Given a set of 13 cards, divide these cards into multiple melds of 3 or more cards, such that these melds form the most optimal declaration.
In Rummy, for a declaration, a player can arrange his cards into sets and sequences, and cards that are not a part of any set or sequence form the deadwood. The goal of our algorithm is to find the most optimal melding for a given group of 13 cards provided it’s a valid declaration, which minimises the sum of the values of all cards belonging to the deadwood.

For the given set of 13 cards,

The initial set of cards

the optimal melding is

If any input has multiple solutions, any of them works.

The Solutions

Following are the solutions in order from the least optimal to the most optimal solutions we could come up with.

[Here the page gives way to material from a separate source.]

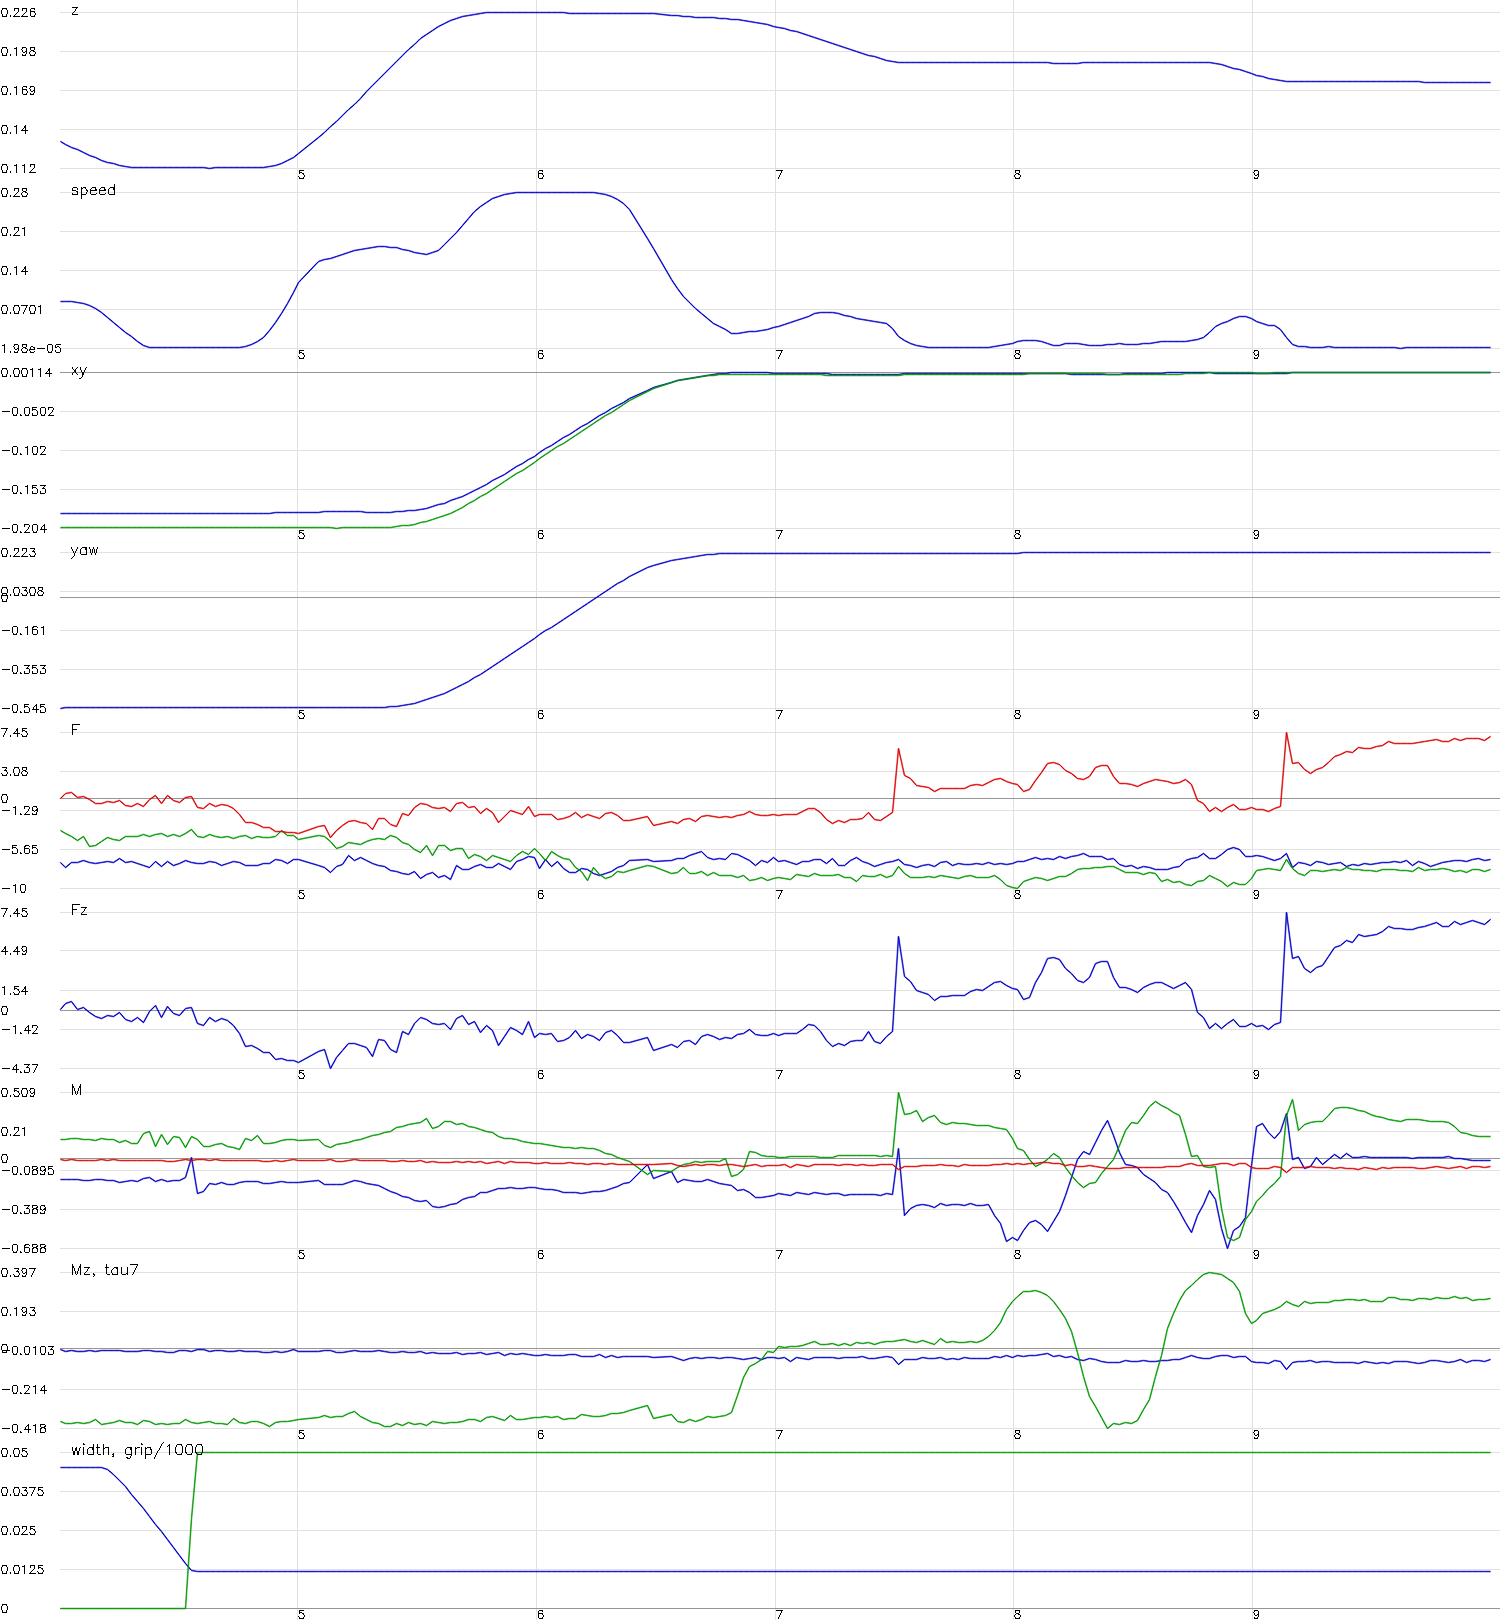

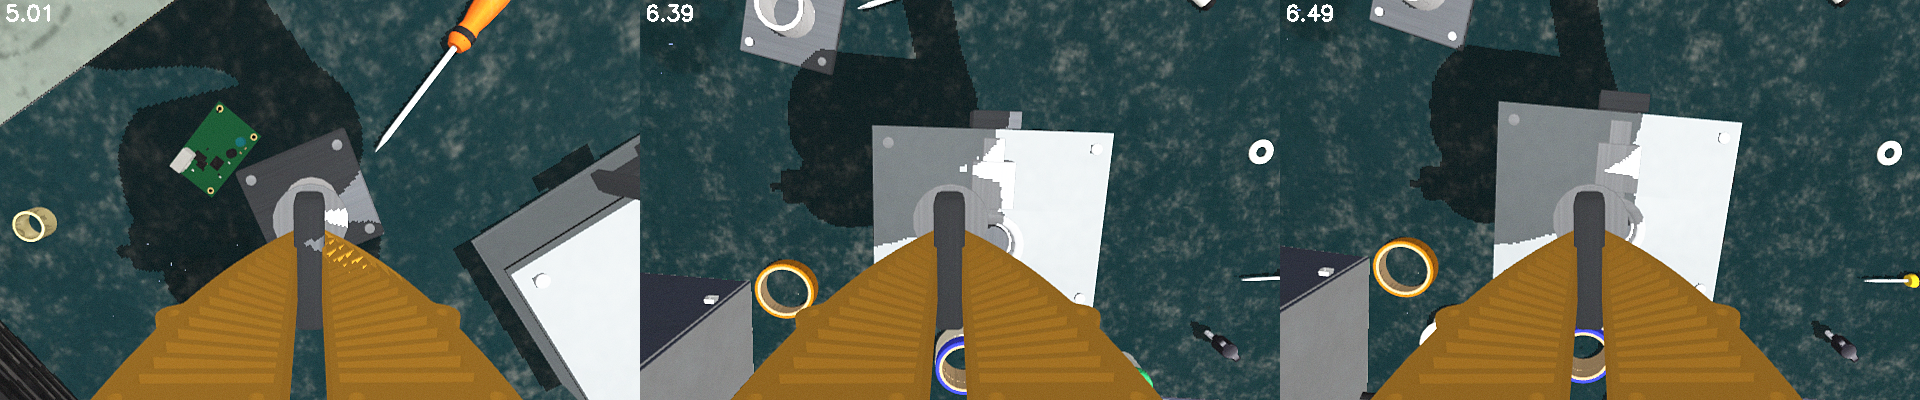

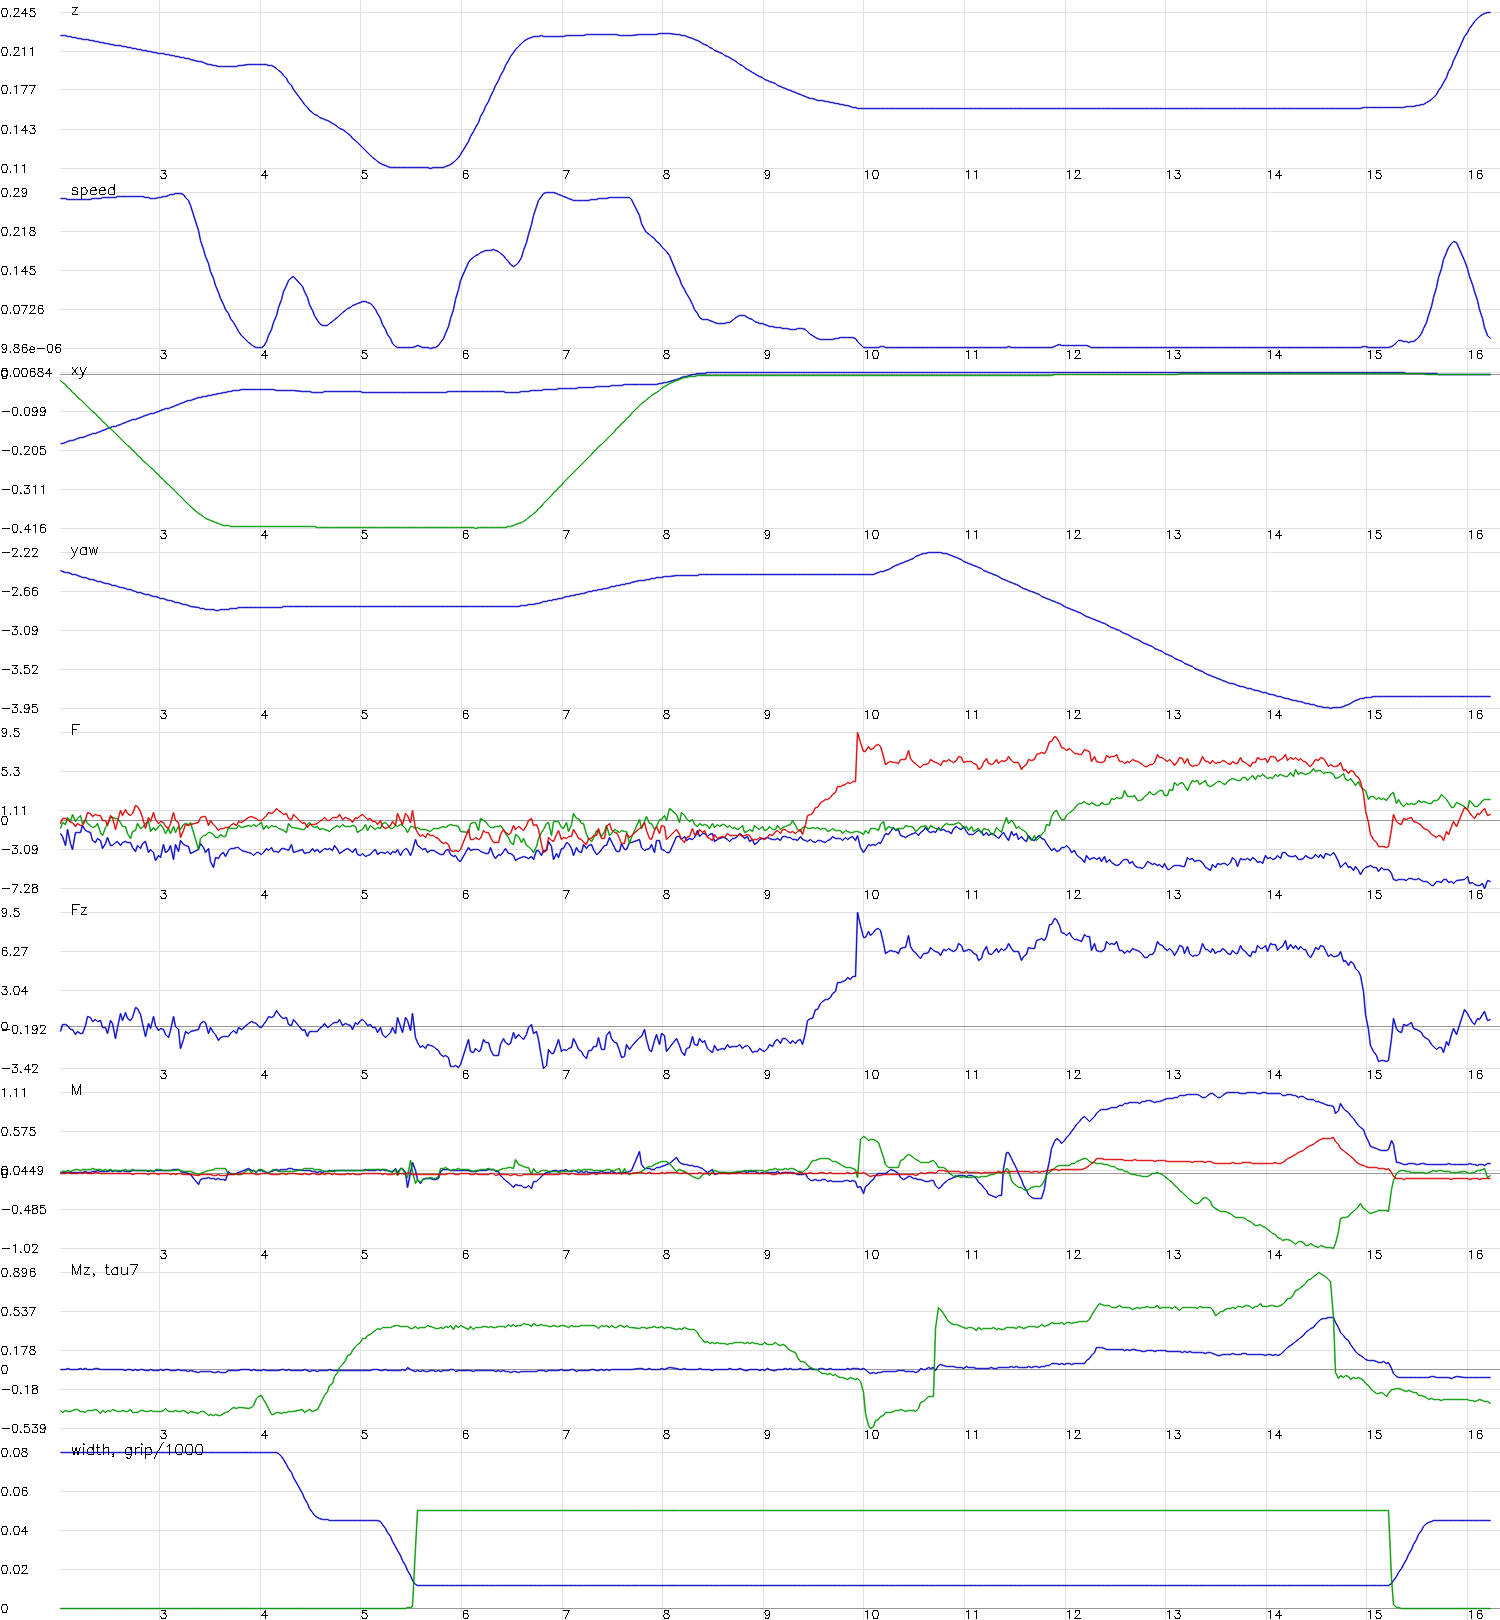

Before moving to the solutions mentioned below, we encourage you to take a step back and think of the problem and how you would go about solving it.

1. Et Tu, brute force?

On observing you would notice that the problem is like the “set-cover” problem which is an NP-Complete problem. To recall, for an NP-Complete problem, the correctness of each solution can be verified quickly and a brute-force search algorithm can find a solution by trying all possible solutions. And that’s what this solution does.

When constructing the most optimal melding, for every card selection the algorithm has to try all the leftover cards, enabling us to cover all the permutations. For every card selection when already n cards are selected, we have 13-n possibilities. Initially, for 13 cards, we have in total 13! = 6227020800 possibilities.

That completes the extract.